Sementara beberapa penelitian menunjukkan bahwa penurunan hormon dan lonjakan benar-benar mempengaruhi perhatian dan ingatan wanita, Leeners menduga temuan positif tersebut hanya berdasarkan pada ukuran sampel yang “sangat sedikit” (kurang dari 10 wanita dalam beberapa makalah yang sangat banyak dikutip).

Siklus menstruasi seorang wanita biasanya 28 hari dan mencakup tiga fase – folikel (sebelum pelepasan telur), ovulasi (pelepasan telur) dan luteal (pelepasan pasca-telur, waktu antara saat seorang wanita berovulasi dan mendapatkan menstruasi).

Untuk penelitian mereka, Leeners dan timnya merekrut 88 wanita berusia 18 sampai 40 tahun. Sebanyak 68 wanita dievaluasi ulang selama siklus menstruasi kedua. Sebagian besar penelitian serupa hanya diikuti oleh wanita.

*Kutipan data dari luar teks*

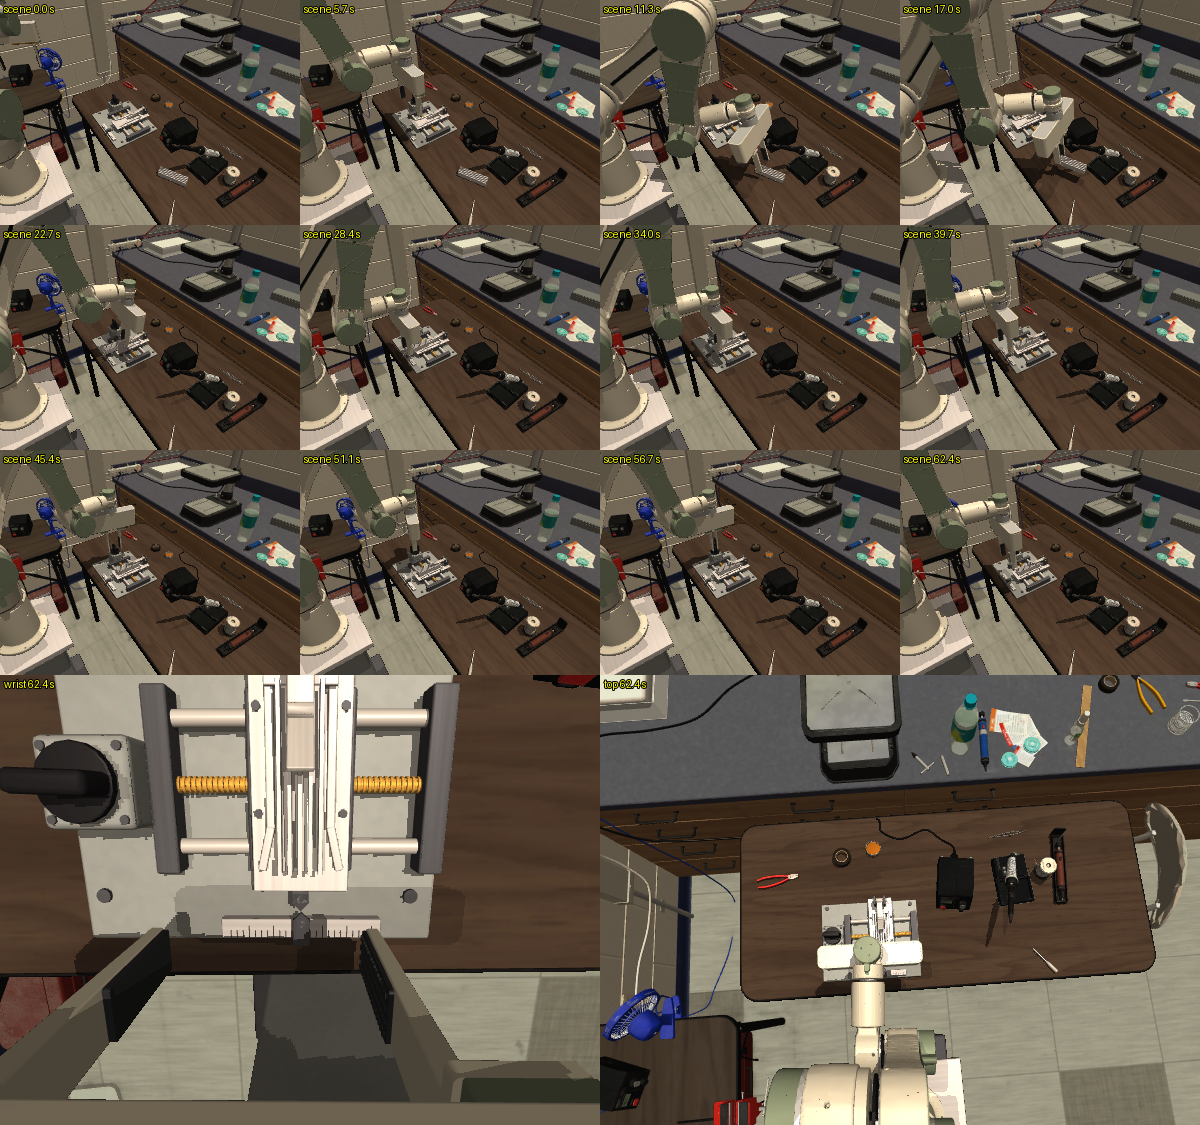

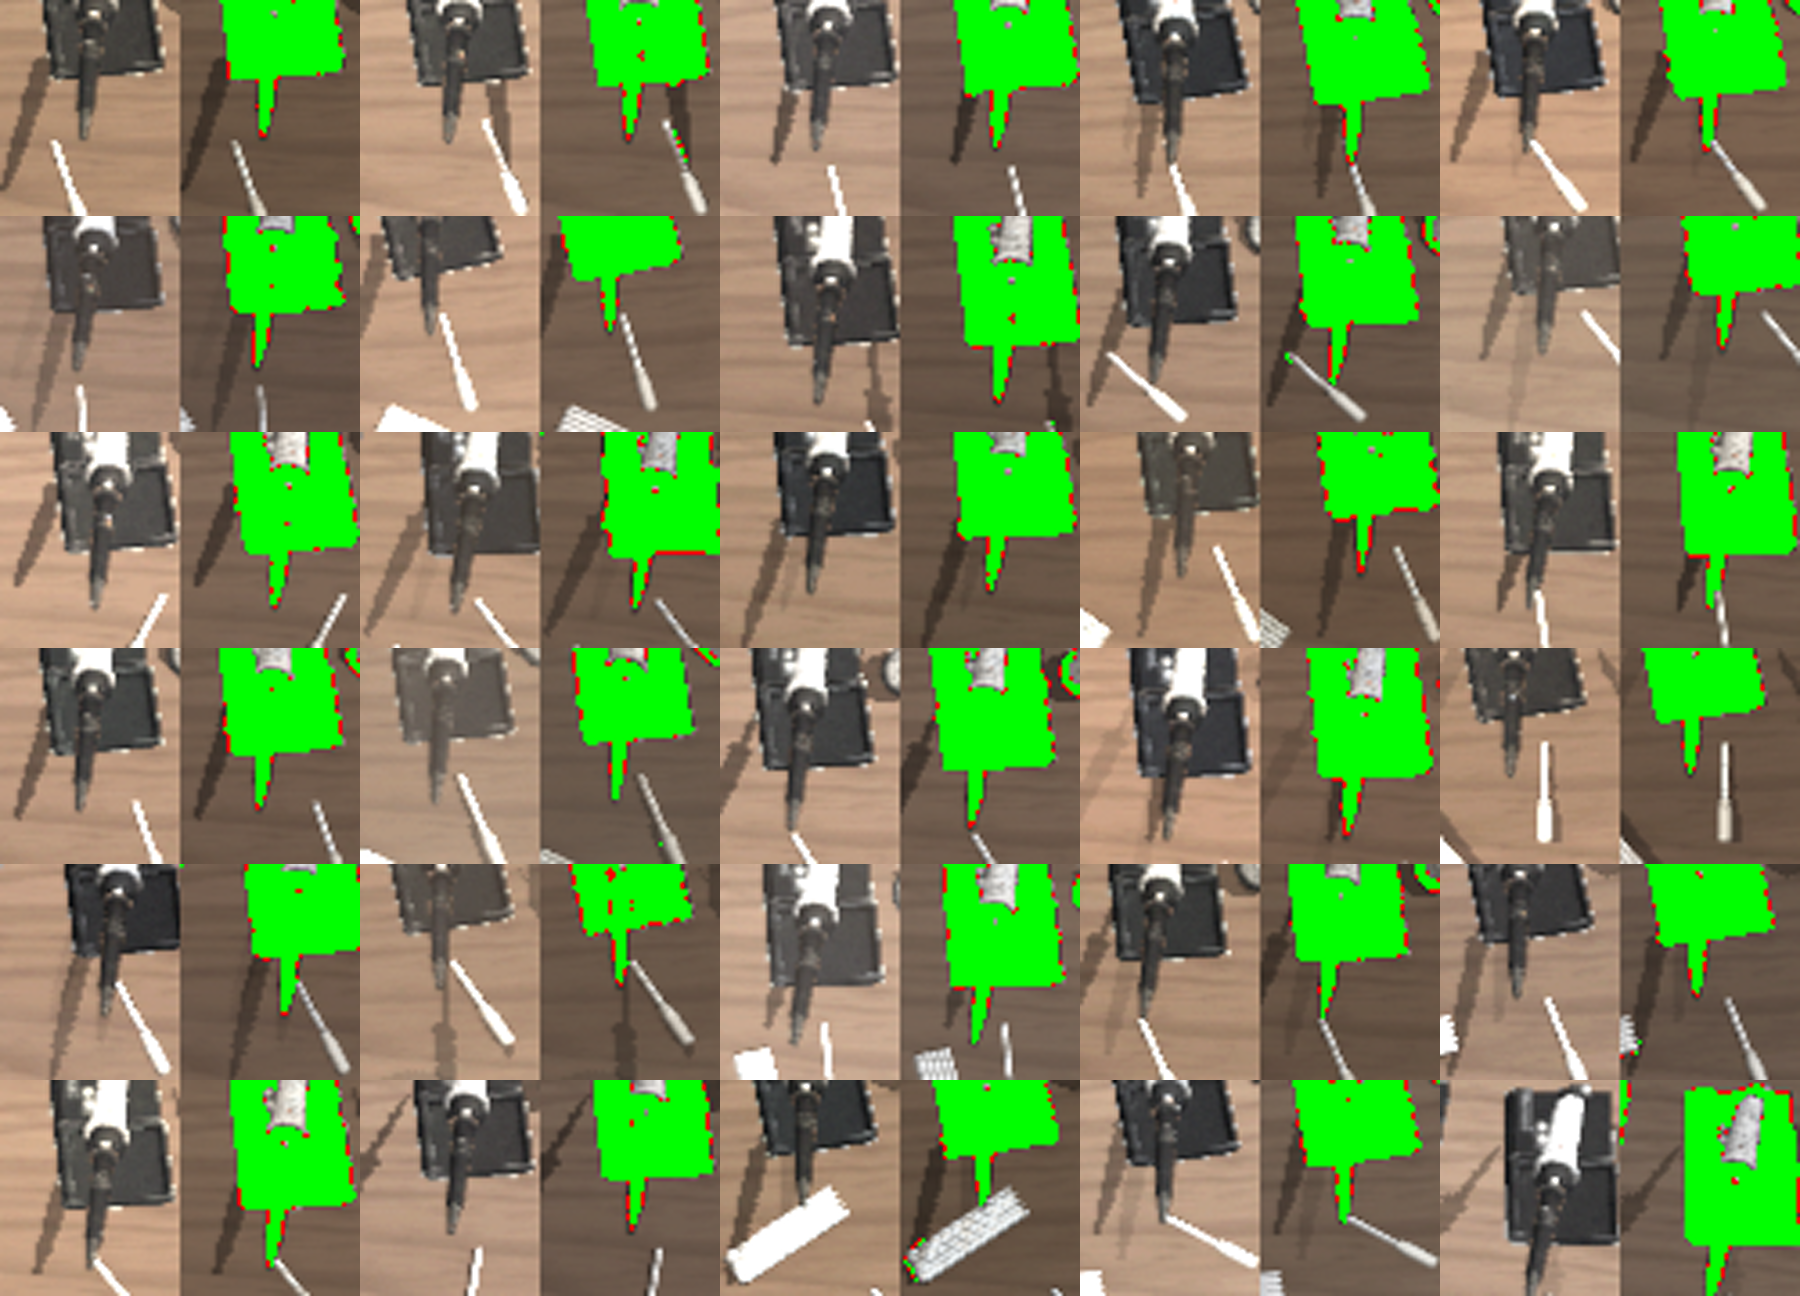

Kadar hormon estrogen, progesteron, testosteron dan hormon lainnya diukur pada hari-hari yang telah ditentukan di seluruh siklus.

Para wanita juga menyelesaikan tes kognitif pada komputer layar sentuh yang mengukur perhatian terbagi, memori kerja visual-spasial (kemampuan untuk mengingat bentuk dan warna serta gerakan mereka) dan bias kognitif, atau kekurangan dalam penilaian atau pemikiran orang saat memproses informasi.

Sementara beberapa hormon – progesteron dan testosteron – dikaitkan dengan perubahan pada satu siklus pada beberapa wanita, efeknya tidak berulang di ronde kedua, menunjukkan efek kurva belajar, kata Leeners. “Begitu para wanita pertama kali melakukan tes, mereka lebih baik di lain waktu. Anda tampil lebih baik saat mengetahui ujiannya, “katanya. Jika sudah sampai pada hormon, wanita akan memiliki skor yang sama pada kedua siklus.

“Saya pikir yang penting adalah wanita tampil independen dari kadar hormonal,” kata Leeners.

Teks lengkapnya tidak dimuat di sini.